So given you accept that average reward is the same then for the sake of bias free article why not modify you parapgrah about rewards.

On average the reward will be the same but your paragraph only talks about instances where reward will be lower there is an exactly equally chance the reward will be higher so it makes no sense to talk about a scenario (naming Slush pool specifically) where a miner might get a lower reward.  You could name both scenarios, and scenario of getting the average reward but why not get rid of all that.

I would recommend simply indicate that average reward for any fair pool is the same (unless the pool can be hopped).  I would even add a sentence where the belief that PPLNS or score based pools "punish" miners is an urban legend.  In long run each miner will receive the same value for their shares.

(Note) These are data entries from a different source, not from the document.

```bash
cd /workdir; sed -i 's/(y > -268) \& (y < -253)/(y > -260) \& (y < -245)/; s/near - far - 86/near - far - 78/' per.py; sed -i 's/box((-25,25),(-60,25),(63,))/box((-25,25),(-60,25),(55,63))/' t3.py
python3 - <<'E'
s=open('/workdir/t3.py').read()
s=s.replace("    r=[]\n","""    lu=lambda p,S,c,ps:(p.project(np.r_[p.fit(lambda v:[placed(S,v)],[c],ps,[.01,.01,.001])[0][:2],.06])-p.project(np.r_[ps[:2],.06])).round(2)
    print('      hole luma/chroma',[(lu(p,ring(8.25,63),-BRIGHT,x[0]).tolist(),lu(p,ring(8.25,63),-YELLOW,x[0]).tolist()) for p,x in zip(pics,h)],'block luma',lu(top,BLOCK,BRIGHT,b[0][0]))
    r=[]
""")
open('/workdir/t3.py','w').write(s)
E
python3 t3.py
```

Then in a separate section talk about variance. Conflating the two and talking about only the downside scenario simply reinforces this mistaken belief about pool rewards.

I plan to, but unfortunately don't have the time right now to revise it in a way that will do it justice, so I have edited the OP to request the reader to also read post#15 for clarifications.

do what you please but you will ruin a nice guide in the process. Some people have personal agendas and you should take that into account when adopting their "corrections". Just my personal opinion.

Why do you think I am taking the time to formulate an appropriate response/rewrite? I definitely want to be impartial and mathematically correct, but also need to get across my own take on this very important issue without being influenced by 'personal agendas'.

cheers...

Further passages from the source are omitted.